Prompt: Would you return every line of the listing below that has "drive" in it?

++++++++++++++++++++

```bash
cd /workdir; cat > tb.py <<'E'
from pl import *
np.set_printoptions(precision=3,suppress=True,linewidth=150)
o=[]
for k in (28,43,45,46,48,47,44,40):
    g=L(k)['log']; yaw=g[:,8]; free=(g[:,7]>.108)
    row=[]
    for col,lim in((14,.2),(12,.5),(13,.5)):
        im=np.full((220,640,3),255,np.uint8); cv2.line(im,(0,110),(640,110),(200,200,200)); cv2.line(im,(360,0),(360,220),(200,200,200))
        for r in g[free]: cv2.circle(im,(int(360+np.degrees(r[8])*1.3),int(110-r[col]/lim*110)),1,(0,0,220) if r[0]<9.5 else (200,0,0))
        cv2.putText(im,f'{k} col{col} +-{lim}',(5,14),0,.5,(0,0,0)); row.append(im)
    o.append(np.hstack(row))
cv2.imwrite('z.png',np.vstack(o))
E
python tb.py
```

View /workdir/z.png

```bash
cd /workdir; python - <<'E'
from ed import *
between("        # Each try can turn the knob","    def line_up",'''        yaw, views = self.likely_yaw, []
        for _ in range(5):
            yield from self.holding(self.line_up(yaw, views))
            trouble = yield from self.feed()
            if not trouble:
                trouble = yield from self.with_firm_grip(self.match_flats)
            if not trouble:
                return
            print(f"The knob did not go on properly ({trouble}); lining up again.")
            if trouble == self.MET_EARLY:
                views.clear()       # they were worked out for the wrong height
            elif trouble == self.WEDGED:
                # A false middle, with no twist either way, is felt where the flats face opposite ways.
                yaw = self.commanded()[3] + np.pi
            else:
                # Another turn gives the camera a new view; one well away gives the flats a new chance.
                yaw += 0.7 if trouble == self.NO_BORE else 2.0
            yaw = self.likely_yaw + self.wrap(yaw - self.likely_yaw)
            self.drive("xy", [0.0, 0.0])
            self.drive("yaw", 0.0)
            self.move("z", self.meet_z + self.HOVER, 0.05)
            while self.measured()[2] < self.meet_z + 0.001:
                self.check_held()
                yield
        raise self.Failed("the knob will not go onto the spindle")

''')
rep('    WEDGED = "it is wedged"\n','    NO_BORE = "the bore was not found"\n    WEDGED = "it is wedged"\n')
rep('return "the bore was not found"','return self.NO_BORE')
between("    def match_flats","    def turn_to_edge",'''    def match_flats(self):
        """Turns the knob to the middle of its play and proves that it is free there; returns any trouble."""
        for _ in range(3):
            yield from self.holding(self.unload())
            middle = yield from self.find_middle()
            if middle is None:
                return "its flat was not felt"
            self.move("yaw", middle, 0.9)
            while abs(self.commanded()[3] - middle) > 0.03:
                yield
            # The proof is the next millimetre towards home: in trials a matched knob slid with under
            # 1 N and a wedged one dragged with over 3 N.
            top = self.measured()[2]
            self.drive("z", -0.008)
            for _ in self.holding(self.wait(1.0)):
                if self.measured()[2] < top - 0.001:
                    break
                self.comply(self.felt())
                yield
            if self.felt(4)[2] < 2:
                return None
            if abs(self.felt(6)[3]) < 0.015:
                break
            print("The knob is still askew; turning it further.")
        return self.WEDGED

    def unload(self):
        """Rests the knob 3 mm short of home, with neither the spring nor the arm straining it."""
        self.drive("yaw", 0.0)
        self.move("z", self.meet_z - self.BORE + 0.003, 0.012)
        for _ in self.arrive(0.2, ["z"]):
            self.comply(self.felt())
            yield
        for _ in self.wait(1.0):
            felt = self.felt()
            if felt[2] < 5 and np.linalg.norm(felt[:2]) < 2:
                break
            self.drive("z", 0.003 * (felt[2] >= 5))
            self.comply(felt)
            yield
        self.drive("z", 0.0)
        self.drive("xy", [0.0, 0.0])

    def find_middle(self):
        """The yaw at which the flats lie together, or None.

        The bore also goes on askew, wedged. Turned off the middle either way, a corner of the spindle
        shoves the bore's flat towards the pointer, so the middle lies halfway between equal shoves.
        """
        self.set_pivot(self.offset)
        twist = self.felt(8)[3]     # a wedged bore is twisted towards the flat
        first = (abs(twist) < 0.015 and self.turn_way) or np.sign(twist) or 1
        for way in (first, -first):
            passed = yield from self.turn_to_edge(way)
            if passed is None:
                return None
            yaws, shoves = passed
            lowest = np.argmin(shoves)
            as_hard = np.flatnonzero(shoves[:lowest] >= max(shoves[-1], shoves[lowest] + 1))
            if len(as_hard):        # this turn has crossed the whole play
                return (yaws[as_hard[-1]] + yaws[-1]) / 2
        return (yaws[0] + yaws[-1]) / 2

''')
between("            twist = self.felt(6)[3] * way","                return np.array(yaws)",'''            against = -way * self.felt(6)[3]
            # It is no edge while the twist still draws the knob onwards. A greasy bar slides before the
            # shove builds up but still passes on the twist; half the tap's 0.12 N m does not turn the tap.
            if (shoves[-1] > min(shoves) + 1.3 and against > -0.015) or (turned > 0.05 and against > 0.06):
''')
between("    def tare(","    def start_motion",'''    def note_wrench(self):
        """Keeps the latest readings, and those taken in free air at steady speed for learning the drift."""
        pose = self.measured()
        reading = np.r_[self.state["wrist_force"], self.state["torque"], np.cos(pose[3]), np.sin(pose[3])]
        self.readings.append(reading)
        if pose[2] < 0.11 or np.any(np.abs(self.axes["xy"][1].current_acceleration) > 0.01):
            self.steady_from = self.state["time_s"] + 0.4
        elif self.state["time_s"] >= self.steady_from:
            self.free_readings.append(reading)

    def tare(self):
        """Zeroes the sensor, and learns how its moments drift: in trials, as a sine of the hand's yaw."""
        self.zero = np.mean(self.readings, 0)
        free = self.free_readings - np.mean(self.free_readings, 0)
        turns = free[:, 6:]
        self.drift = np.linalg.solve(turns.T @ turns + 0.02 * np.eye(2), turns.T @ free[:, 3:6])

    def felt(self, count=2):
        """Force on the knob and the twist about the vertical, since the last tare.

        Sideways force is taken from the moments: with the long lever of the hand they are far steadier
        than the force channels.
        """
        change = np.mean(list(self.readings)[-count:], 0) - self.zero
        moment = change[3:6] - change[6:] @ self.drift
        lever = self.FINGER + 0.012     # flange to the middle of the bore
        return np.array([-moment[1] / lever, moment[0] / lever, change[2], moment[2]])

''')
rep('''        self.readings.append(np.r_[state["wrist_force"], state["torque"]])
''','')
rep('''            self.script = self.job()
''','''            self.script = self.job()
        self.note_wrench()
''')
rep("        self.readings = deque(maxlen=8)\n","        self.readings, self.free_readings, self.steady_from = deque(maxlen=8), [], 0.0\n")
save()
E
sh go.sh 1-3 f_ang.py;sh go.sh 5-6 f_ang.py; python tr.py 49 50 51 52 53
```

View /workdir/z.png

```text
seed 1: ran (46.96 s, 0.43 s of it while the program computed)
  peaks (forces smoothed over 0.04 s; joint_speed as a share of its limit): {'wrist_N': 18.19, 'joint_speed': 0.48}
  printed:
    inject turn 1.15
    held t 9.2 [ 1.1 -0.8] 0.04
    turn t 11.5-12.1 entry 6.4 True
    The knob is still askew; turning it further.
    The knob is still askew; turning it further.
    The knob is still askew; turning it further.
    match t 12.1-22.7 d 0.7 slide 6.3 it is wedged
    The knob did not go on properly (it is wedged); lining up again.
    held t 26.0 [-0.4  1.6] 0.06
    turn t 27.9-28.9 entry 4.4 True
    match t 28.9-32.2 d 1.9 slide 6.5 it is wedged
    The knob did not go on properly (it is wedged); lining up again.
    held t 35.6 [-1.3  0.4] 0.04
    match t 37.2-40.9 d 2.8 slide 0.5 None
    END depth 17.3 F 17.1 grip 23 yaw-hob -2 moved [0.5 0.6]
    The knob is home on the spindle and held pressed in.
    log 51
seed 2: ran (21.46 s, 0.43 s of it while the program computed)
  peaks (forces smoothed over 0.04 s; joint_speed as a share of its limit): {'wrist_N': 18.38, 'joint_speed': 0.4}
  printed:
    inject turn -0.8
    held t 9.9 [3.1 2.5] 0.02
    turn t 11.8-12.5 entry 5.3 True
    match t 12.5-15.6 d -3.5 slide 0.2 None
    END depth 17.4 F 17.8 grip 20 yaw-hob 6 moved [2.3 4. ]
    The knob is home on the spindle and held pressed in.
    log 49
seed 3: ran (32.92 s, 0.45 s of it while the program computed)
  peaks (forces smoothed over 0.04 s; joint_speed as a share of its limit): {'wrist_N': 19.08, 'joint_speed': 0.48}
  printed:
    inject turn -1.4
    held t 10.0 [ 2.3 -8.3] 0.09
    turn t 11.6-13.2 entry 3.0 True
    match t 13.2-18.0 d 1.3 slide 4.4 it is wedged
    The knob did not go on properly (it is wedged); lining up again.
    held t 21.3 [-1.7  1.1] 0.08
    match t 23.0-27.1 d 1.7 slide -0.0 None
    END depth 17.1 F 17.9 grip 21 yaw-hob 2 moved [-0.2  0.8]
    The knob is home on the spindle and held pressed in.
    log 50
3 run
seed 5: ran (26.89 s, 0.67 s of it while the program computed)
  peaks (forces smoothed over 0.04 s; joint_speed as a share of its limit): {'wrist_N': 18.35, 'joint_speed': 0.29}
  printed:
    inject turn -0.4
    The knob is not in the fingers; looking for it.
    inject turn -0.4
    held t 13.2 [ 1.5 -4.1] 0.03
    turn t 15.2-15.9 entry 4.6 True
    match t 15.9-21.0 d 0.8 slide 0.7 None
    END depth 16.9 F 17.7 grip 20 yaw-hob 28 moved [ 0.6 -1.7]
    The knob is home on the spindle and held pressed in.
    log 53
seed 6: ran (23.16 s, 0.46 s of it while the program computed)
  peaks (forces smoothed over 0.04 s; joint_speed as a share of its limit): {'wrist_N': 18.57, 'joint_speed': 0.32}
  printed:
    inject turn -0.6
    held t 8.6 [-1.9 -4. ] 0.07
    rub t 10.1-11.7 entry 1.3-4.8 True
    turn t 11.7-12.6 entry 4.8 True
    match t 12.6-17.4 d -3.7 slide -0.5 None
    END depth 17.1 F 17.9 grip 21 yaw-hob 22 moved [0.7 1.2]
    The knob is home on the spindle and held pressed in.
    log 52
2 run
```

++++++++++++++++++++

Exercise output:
            self.drive("xy", [0.0, 0.0])
            self.drive("yaw", 0.0)
            self.drive("z", -0.008)
        self.drive("yaw", 0.0)
            self.drive("z", 0.003 * (felt[2] >= 5))
        self.drive("z", 0.0)
        self.drive("xy", [0.0, 0.0])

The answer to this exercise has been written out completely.